I am overwhelmed by the support I have received from many of you. I cannot express my gratitude to those who have purchased the book and have become part of my life.


So, as a way to express my gratitude, I’m giving the Kindle version away on November 23 and 24th. You can find it on Amazon right here. Please feel free to share this information with anyone who might be interested!


And, just to tantalize you a little, today I thought I’d share with you the first two chapters. Enjoy!


***********************************************************************************************


Chapter One
The Night Race

They say evil lurks in the mountains. They say that if the rivers and cliffs don’t kill you, the monsters will. They say there is only one difference between the brave and the stupid.


The brave die a little bit slower…


 


Kai knew what they said of the mountains. And he knew about the monsters because they were right behind him.


As he raced deeper into the lonely peaks, the tales of the old women sitting in the marketplace haunted him. You should have listened, they mocked. Now you’ll die. He’d laughed at them, but they had been telling the truth: the monsters were real, and they terrified him more than anything he’d known in his sixteen years.


He raced through the darkness up the mountains and paused, clutching his side, gasping for air. He didn’t hear any thudding footsteps. Maybe he’d lost them. He waited. The trees surrounding him hid the night sky. Only the sound of rain and his breathing filled the air.


A branch broke behind him. He held his breath. It’s just a deer. But deep inside, he knew it wasn’t. Leaves crunched as loud as thunder. Something’s right behind me.


The moon darted behind clouds, and he bolted. The shadows lengthened, engulfing him. When the clouds parted, the light of the moon revealed cliffs that led up to towering snowy peaks. The hairs on the back of his neck rose as a distant cry echoed through the peaks. That wasn’t a wolf. All the wolves had been killed in the Great Wars. Something more evil roamed the Razors. He turned in a slow circle, following the ragged line of the mountains along the horizon, and then strode to the edge of the cliff.

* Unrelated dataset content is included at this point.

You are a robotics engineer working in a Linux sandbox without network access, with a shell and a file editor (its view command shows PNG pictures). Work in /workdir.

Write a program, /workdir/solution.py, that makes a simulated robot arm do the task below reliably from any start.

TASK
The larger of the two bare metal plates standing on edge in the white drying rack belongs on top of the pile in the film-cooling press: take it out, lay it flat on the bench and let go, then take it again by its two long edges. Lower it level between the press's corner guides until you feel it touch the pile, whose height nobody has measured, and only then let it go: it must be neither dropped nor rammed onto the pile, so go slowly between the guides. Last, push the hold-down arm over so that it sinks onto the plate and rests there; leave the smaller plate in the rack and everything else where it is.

Northbridge filled the valley below him with hundreds of lights from the houses and inns twinkling like stars. River Shammah, the great river which flowed through Eltiria, curled like a ribbon through the valley. Gazing north, he saw throngs of people hustling over the Great Bridge to the Temple of All to celebrate the Festival of the New Moon. Fools. The priests can’t help you. They hadn’t helped Shona. But no matter how many people died at the Temple, people kept coming to Zoria for help. Maybe it was Her beauty, maybe it was Her power. Maybe they didn’t have any other hope.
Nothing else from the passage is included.